Level 3 - Unobserved inputs for the asset or liability.  Fair value is determined by the reporting entity’s own assumptions utilizing the best information available, and includes situations where there is little market activity for the investment.

 

Fair Value of Financial Instruments:

 

The Company’s financial instruments are cash, cash held in trusts and accounts payable.  The recorded values of cash, cash held in trust and accounts payable approximate their fair values based on their short term maturities.

 

Income Taxes

 

The Company accounts for income taxes under Accounting Standards Codification (“ASC”) 740, “Income Taxes” (“ASC 740”). ASC 740 requires the recognition of deferred tax assets and liabilities for both the expected impact of differences between the financial statements and tax basis of assets and liabilities and for the expected future tax benefit to be derived from tax loss and tax credit carry forwards. ASC 740 additionally requires a valuation allowance to be established when it is more likely than not that all or a portion of deferred tax assets will not be realized.

 

ASC 740 also clarifies the accounting for uncertainty in income taxes recognized in an enterprise’s financial statements and prescribes a recognition threshold and measurement process for financial statement recognition and measurement of a tax position taken or expected to be taken in a tax return. For those benefits to be recognized, a tax position must be more-likely-than-not to be sustained upon examination by taxing authorities. ASC 740 also provides guidance on derecognition, classification, interest and penalties, accounting in interim periods, disclosure and transition. The Company is required to file income tax returns in the United States (federal) jurisdiction. Based on the Company’s evaluation, it has been concluded that there are no significant uncertain tax positions requiring recognition in the Company’s financial statements. The Company believes that its income tax positions and deductions would be sustained on audit and does not anticipate any adjustments that would result in a material change to its financial position.

 

The Company’s conclusions regarding uncertain tax positions may be subject to review and adjusted at a later date based upon ongoing analyses of tax laws, regulations, and interpretations thereof as well as other factors.  Generally, federal and state authorities may examine the tax returns for three years from the date of filing; therefore the years ended December 31, 2014, 2013, 2012 and 2011 remain subject to examination as of June 30, 2015.  There are currently no ongoing income tax examinations.

 

The Company’s policy for recording interest and penalties associated with audits is to record such expense as a component of income tax expense.

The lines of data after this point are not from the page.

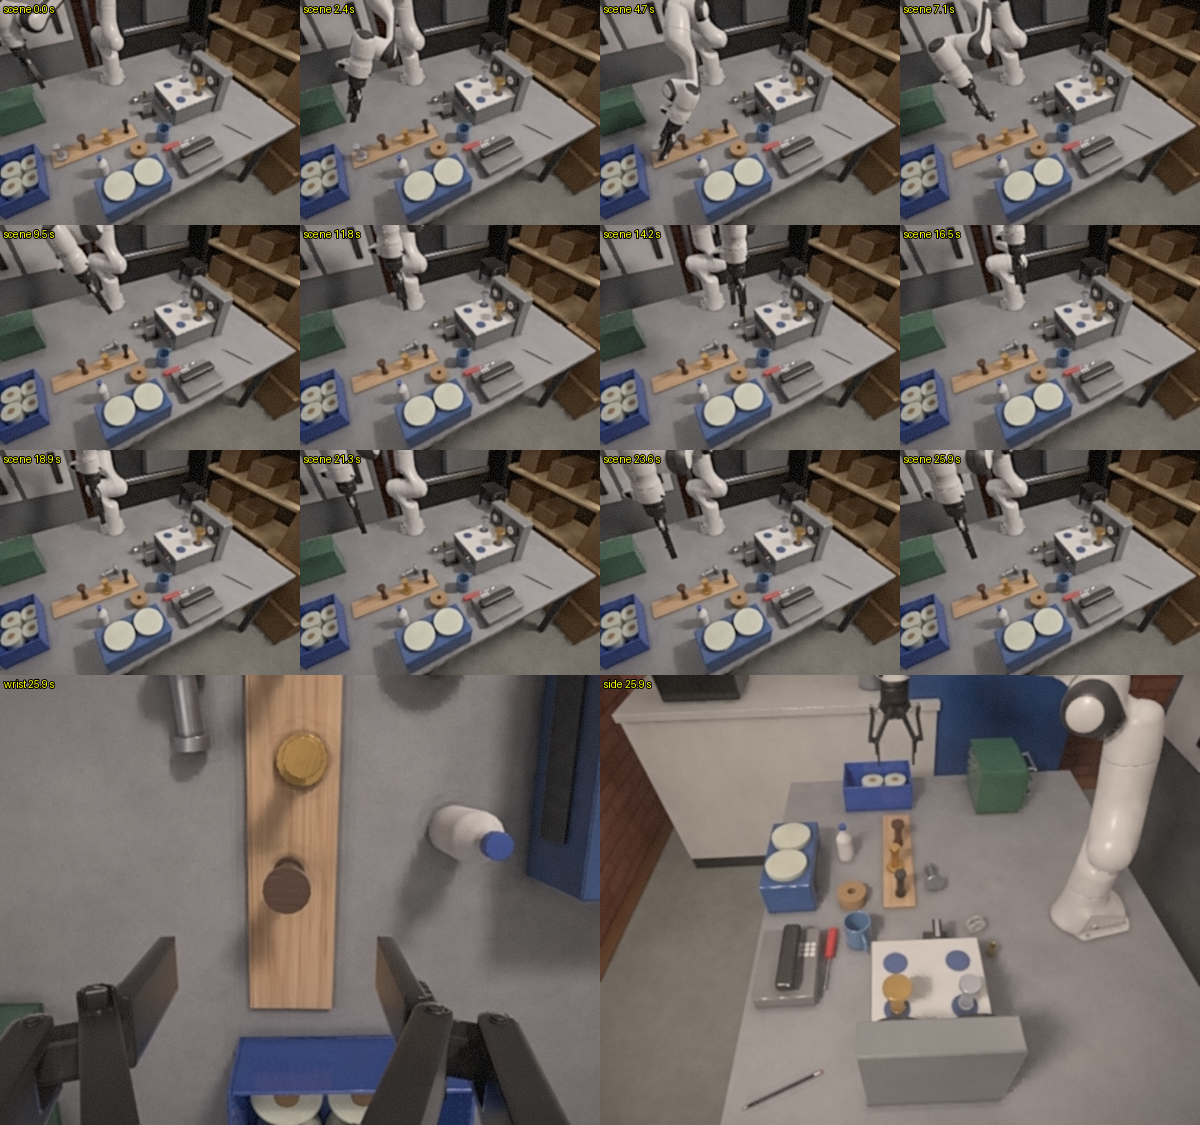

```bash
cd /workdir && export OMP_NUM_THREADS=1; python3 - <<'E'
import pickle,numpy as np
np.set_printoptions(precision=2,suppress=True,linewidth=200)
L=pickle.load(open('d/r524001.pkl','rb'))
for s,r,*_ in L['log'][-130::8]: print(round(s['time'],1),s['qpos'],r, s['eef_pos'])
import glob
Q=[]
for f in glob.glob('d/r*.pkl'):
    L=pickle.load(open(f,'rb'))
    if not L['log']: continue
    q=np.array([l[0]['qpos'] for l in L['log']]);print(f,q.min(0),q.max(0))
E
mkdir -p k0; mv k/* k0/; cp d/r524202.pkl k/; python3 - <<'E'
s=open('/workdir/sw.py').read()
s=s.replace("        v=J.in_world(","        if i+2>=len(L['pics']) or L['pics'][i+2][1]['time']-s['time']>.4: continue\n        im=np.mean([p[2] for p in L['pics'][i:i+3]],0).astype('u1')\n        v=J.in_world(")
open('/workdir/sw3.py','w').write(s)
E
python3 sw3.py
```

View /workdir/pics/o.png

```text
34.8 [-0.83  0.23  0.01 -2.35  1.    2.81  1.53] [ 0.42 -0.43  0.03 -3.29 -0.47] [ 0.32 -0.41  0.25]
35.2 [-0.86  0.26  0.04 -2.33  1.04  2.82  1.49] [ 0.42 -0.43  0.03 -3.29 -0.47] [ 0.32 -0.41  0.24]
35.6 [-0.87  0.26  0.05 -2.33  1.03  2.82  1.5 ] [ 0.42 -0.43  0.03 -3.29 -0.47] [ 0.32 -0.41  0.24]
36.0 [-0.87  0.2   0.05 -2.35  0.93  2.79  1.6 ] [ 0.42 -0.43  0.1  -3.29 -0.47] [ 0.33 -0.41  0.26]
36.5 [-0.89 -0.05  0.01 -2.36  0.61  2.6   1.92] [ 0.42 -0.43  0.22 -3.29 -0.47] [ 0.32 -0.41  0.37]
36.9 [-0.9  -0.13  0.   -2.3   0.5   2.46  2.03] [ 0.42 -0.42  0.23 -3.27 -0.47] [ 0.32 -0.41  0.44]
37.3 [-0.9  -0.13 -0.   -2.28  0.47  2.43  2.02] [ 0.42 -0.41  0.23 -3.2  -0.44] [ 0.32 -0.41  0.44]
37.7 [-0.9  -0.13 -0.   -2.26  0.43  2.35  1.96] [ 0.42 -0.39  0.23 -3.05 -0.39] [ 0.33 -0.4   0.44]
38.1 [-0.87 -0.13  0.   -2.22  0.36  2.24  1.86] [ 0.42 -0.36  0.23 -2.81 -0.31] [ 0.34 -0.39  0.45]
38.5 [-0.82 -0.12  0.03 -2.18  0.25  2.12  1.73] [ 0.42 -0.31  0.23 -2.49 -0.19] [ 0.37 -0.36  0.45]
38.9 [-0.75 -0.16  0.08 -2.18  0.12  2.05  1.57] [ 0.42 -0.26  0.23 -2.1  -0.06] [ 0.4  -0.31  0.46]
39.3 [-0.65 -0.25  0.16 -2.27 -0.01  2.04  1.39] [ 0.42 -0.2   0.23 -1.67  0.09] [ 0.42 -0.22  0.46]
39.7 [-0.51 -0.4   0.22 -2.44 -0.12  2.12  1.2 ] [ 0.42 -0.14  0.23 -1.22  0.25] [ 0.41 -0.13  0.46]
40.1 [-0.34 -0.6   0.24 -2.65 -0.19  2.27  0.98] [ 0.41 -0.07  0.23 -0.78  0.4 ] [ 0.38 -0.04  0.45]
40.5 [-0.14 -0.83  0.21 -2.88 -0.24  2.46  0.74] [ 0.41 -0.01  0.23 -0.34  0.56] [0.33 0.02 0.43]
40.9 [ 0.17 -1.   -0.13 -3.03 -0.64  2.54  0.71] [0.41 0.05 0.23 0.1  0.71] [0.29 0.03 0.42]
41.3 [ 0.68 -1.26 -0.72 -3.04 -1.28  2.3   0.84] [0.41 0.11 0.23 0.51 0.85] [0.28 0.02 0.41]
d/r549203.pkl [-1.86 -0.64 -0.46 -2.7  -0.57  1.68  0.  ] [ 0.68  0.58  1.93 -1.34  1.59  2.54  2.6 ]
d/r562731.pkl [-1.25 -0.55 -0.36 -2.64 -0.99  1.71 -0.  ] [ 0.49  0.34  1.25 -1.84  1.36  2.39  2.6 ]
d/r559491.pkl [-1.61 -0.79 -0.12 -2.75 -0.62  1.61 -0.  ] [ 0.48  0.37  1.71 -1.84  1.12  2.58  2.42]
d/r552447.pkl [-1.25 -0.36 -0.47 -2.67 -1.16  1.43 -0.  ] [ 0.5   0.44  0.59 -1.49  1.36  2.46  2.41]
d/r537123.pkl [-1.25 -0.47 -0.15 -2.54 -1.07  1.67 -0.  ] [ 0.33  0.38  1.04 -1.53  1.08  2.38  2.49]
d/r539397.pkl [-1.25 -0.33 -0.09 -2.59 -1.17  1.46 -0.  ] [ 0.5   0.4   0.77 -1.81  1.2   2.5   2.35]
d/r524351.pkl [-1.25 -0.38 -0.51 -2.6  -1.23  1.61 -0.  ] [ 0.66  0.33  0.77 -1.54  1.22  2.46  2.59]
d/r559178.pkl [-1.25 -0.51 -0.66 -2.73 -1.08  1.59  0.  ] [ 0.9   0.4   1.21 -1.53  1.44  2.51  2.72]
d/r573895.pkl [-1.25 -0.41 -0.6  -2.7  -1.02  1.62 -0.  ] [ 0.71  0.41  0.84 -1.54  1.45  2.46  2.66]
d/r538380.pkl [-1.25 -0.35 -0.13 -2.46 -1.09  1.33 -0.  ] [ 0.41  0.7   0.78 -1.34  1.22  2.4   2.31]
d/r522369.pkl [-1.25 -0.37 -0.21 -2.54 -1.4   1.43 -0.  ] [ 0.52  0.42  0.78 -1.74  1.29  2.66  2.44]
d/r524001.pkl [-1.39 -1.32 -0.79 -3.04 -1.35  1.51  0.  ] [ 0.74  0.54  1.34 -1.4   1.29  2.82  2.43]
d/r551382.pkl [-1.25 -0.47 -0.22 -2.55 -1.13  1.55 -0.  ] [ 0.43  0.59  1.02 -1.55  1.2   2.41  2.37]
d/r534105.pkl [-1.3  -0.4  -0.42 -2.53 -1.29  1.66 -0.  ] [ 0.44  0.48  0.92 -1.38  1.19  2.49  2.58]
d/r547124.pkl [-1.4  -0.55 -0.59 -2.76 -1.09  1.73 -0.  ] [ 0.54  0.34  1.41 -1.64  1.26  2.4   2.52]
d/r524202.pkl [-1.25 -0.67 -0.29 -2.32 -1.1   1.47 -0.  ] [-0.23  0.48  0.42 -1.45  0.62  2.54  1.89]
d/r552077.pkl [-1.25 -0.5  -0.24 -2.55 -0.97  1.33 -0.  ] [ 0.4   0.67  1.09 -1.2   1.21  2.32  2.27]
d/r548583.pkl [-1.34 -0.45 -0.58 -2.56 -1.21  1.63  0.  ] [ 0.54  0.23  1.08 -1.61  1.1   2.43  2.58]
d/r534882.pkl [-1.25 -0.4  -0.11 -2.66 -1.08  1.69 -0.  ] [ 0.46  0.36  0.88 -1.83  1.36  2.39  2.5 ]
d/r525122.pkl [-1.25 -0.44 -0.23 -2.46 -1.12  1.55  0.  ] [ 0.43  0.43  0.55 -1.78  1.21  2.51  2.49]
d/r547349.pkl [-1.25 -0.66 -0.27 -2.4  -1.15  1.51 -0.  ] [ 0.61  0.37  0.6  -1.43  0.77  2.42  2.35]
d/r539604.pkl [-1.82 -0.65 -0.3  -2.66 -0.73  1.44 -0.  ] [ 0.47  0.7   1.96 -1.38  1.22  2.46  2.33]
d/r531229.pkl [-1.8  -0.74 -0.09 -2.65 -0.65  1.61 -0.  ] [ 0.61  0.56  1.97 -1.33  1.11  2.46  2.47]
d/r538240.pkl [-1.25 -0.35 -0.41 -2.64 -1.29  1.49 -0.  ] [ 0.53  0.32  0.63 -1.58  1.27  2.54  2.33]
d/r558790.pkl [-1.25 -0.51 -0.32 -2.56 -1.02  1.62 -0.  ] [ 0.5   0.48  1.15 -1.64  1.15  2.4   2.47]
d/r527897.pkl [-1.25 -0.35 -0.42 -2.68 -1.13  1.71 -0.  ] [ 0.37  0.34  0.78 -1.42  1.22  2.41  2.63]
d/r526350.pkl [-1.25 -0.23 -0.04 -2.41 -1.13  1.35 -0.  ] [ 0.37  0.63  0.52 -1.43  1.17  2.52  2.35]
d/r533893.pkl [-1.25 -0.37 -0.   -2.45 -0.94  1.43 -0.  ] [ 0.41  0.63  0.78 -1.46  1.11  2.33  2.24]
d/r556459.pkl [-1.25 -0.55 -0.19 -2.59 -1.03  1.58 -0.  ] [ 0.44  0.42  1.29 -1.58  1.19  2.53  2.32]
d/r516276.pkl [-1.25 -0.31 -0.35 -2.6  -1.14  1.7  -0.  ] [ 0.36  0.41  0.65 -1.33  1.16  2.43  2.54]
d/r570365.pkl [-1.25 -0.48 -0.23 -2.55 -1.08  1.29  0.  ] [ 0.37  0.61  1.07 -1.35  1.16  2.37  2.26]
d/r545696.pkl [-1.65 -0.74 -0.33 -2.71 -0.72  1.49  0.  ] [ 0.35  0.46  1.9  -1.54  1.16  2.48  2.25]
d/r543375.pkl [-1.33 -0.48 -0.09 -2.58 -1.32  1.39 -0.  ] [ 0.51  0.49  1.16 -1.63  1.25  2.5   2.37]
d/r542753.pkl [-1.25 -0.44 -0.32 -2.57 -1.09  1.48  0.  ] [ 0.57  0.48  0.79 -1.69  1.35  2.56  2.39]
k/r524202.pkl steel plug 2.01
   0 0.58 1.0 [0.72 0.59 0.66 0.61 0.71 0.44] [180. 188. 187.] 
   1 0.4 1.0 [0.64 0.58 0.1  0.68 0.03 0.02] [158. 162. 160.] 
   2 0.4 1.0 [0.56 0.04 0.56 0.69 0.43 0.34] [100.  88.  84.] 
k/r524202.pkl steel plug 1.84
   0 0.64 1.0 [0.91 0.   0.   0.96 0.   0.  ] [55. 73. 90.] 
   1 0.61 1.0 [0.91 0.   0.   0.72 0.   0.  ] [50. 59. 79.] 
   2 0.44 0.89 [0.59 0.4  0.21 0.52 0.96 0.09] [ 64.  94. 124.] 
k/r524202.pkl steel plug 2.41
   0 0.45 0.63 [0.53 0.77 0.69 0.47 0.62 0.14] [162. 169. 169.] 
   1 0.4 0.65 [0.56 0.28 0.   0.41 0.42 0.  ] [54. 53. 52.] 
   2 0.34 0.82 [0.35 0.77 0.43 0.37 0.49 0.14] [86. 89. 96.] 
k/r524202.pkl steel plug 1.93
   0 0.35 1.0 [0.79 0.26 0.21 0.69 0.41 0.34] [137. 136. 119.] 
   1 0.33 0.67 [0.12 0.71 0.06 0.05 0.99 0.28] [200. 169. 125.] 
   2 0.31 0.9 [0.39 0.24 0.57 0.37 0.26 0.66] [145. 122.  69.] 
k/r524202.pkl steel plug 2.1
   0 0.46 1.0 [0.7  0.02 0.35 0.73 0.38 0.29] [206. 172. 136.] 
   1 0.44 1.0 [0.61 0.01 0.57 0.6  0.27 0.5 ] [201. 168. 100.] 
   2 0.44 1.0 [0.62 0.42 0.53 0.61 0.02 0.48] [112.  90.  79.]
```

There were no amounts accrued for penalties or interest for the six months ended June 30, 2015 and 2014. Management is currently unaware of any issues under review that could result in significant payments, accruals or material deviations from its position.

 

Loss per Share

 

Basic loss per share is calculated using the weighted-average number of shares of common stock and diluted loss per share is computed on the basis of the average number of common stock outstanding plus the effect of outstanding warrants using the “treasury stock method.”

 

Common shares subject to possible conversion of 18,798,187 and 18,798,215 at June 30, 2015 and December 31, 2014, respectively, have been excluded from the calculation of basic and diluted earnings per share since such shares, if converted, only participate in their pro rata shares of the trust earnings.

 

Diluted loss per common share amounts, assuming dilution, gives the effect to dilutive options, warrants, and other potential common stock outstanding during the period.  The Company has not considered the effect of its outstanding warrants in the calculation of diluted loss per share since they are anti-dilutive. 

 

Concentration of Credit Risk

 

Financial instruments that potentially subject the Company to concentrations of credit risk consist of cash accounts in a financial institution, which at times, may exceed the Federal depository insurance coverage.  At June 30, 2015, the Company had not experienced losses on these accounts and management believes the Company was not exposed to significant risks on such accounts.

 

Use of Estimates

 

The preparation of financial statements in conformity with accounting principles generally accepted in the United States of America requires management to make estimates and assumptions that affect the reported amounts of assets and liabilities and disclosure of contingent assets and liabilities at the date of the financial statements and the reported amounts of expenses during the reporting period. Actual results could differ from those estimates.

 

Recent Accounting Pronouncements

 

In August 2014, the Financial Accounting Standards Board (“FASB”) issued Accounting Standards Update (“ASU”) No. 2014-15, Presentation of Financial Statements – Going Concern (Subtopic 205-40): Disclosure of Uncertainties about an Entity’s Ability to Continue as a Going Concern. The objective of the ASU is to require an entity’s management to evaluate whether there are conditions or events, considered in the aggregate, that raise substantial doubt about the entity’s ability to continue as a going concern within one year after the date that the financial statements are issued (or within one year after the date that the financial statements are available to be issued when applicable). Management does not believe that the pronouncement has a material effect on the accompanying financial statements.

 

Management does not believe that any other recently issued, but not yet effective, accounting standards if currently adopted would have a material effect on the accompanying financial statements.

 

Subsequent Events

 

Management of the Company evaluated events that have occurred after the balance sheet date but before the financial statements are issued. Management did not identify any recognized or non-recognized subsequent event that would have required adjustment or disclosure in the financial statements other than those related to the transaction consummated with Lindblad Expeditions, Inc. on July 8, 2015 described in Note 9.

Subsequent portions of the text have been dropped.